Dicen que vivimos en un mundo globalizado por la economía. En realidad, el escenario en el que nos movemos está limitado y maniatado por fuerzas ocultas e invisibles que relativizan todo cuanto nos rodea y ponen en solfa los principios democráticos, así como los valores sustanciales del progreso humano, hasta el punto de que cualquier dato estadístico puede significar una cosa y la contraria. Todo es relativo y queda subordinado al vocablo depende. Así ha sido desde la más remota antigüedad. La mitología griega nos cuenta como Cronos liberó a sus hermanos los cíclopes para que le ayudaran a derrotar a su padre Urano y una vez alcanzado el objetivo los volvió a encerrar en el Tártaro porque temía que con su fuerza y poder le derrocaran.

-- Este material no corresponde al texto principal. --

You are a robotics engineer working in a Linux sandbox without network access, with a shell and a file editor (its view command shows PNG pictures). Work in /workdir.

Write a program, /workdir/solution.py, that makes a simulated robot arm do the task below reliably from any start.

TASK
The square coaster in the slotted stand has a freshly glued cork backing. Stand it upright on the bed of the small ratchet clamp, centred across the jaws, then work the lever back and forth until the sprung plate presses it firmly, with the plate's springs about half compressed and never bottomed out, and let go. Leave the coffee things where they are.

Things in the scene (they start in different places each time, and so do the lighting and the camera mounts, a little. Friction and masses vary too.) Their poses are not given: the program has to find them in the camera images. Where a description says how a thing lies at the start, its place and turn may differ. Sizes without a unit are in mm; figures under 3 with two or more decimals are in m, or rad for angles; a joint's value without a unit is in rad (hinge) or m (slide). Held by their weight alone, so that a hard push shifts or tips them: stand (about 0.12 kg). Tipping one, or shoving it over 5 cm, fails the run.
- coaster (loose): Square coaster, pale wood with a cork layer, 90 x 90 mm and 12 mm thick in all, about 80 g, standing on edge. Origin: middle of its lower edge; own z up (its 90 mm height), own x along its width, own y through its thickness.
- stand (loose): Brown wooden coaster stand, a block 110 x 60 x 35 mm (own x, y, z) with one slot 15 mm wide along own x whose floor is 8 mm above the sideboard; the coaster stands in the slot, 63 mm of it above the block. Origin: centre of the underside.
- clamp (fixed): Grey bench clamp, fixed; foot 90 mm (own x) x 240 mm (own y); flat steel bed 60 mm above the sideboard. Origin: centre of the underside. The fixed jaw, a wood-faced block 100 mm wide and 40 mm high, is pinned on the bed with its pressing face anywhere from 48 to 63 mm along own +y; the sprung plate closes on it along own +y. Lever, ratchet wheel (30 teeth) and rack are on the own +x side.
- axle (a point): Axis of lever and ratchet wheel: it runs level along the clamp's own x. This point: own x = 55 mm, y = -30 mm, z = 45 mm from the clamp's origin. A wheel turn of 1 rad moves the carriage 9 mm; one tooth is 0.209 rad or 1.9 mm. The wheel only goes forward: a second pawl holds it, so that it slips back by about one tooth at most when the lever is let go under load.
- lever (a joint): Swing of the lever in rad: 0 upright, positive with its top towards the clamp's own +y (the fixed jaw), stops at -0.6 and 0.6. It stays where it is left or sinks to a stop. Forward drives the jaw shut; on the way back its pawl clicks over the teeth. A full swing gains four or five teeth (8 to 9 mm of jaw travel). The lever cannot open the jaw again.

Semejante planteamiento se puede observar con claridad en dos de las noticias que han ilustrado el devenir socio-económico de esta pasada semana. Así, la solución a la crisis abierta en Ucrania depende de los intereses energéticos europeos, mientras que los últimos datos estadísticos del mercado laboral español dependen, a su vez, del momento en que se viva (más o menos cerca de unas elecciones) y de quien haga su lectura. En ambos casos, el poder político y financiero hace uso de los principios básicos de la democracia y el progreso para terminar fagocitándolos en el inframundo del egoísmo neoliberal.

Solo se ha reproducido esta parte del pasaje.